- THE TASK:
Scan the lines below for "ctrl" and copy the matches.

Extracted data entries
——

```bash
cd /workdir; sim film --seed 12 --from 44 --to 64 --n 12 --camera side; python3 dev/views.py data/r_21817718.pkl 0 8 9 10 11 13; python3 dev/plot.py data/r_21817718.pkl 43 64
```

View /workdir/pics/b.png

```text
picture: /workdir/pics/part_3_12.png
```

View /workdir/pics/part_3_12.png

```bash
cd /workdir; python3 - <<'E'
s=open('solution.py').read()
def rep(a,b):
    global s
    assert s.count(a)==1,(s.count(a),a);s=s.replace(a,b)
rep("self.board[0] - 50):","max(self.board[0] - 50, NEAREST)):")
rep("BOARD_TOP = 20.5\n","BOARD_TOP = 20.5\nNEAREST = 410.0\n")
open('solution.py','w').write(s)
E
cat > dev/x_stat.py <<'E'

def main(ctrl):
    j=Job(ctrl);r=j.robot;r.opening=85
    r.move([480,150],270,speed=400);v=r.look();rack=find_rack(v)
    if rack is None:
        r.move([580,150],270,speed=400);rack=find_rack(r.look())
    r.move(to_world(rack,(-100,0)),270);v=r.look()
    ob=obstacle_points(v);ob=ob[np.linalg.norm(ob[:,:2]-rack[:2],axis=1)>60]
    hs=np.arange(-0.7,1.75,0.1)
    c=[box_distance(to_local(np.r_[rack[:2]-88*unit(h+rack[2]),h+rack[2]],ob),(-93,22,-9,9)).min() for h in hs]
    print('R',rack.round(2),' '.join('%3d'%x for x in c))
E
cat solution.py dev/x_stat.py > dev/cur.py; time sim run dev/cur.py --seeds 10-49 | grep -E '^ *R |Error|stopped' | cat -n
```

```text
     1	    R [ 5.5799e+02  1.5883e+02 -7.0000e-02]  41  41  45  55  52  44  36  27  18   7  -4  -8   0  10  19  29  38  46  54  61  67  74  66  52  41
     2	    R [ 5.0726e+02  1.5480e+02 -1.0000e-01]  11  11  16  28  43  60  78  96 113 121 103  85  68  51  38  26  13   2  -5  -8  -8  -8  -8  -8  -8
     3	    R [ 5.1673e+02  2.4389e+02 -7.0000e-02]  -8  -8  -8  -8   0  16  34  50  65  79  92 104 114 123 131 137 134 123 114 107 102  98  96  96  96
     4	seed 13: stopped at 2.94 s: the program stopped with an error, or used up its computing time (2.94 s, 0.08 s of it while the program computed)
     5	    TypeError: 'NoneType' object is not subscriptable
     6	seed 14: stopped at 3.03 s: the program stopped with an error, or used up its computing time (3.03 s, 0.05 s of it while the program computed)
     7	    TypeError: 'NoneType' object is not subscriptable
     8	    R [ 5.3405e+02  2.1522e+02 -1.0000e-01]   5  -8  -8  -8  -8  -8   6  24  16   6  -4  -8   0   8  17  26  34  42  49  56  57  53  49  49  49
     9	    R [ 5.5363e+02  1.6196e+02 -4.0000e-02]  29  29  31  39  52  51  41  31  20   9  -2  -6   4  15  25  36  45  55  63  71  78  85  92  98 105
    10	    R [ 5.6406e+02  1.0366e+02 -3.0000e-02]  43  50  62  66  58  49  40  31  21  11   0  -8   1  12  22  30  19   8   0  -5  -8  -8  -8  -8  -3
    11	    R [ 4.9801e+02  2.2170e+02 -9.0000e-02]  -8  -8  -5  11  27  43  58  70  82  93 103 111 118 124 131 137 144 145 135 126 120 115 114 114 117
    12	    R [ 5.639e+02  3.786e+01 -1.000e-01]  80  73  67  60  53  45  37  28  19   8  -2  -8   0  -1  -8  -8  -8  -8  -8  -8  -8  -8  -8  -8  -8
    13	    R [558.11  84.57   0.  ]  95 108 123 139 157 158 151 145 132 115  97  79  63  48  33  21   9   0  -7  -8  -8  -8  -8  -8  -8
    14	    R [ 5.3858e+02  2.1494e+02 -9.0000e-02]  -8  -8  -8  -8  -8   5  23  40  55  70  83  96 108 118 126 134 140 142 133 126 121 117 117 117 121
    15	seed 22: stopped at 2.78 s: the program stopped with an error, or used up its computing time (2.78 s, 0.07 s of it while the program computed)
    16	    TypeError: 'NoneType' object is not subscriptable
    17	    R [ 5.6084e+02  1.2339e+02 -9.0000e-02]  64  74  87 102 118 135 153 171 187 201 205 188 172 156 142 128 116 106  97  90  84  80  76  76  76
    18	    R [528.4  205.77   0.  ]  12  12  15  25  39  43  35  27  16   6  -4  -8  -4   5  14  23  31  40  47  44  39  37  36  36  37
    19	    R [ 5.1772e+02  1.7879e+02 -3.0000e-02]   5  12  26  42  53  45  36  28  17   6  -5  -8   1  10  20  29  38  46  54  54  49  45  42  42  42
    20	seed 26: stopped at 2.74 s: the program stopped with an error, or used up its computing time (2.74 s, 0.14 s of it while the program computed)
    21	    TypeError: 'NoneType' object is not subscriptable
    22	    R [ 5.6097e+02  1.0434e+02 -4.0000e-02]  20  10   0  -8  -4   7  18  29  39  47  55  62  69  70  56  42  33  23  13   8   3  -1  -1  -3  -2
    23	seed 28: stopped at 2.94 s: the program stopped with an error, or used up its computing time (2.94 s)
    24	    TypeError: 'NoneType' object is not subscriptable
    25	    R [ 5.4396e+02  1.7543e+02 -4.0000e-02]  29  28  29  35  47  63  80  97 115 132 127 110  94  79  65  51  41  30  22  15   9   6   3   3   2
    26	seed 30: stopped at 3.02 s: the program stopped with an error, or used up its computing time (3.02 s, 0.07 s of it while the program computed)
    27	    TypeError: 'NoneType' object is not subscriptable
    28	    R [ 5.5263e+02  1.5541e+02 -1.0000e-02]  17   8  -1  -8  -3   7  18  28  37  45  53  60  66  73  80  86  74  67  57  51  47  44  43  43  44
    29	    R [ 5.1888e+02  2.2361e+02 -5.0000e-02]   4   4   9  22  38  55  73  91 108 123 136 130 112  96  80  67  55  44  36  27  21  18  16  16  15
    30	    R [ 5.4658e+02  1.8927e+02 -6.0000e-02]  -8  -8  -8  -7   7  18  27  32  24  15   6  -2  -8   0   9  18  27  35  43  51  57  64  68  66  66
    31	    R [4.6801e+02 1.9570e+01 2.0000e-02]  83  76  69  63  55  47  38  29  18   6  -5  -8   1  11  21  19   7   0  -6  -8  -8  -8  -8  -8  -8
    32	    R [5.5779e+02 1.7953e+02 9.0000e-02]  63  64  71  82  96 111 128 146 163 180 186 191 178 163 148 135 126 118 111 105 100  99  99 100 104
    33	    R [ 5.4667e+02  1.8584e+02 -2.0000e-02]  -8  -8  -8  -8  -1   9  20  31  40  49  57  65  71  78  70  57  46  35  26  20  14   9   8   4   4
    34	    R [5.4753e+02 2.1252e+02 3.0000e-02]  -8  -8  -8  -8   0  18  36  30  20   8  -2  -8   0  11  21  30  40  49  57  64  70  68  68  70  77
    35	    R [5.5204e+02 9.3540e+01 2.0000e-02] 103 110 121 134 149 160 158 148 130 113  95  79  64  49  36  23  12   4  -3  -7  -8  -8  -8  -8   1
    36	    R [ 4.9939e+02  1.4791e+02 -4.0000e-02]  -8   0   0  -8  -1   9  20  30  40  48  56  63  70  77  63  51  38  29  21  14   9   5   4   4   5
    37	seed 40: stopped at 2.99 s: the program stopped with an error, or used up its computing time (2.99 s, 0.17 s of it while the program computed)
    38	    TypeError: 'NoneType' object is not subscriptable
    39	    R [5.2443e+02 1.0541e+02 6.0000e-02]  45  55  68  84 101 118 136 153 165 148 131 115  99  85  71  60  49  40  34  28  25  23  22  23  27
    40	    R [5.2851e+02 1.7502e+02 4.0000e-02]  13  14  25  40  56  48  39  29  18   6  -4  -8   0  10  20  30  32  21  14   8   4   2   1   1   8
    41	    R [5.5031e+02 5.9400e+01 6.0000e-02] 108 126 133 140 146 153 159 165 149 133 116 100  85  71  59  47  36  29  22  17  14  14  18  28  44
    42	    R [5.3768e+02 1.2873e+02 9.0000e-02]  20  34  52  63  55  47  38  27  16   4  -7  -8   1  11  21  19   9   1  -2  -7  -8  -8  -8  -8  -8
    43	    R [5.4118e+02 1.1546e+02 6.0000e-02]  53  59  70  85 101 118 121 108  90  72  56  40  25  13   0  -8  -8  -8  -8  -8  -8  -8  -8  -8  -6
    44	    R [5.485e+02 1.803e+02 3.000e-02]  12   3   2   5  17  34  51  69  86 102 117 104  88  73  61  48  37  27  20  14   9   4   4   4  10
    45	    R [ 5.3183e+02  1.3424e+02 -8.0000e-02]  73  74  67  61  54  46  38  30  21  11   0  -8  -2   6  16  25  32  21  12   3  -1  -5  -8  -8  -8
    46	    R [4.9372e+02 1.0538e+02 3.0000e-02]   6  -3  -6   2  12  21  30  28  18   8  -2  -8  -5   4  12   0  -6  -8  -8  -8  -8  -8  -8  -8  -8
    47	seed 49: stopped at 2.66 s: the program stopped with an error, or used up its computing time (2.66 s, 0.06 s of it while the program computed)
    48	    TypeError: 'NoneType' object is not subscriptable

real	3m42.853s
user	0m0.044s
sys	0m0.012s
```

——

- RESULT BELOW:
def main(ctrl):
    j=Job(ctrl);r=j.robot;r.opening=85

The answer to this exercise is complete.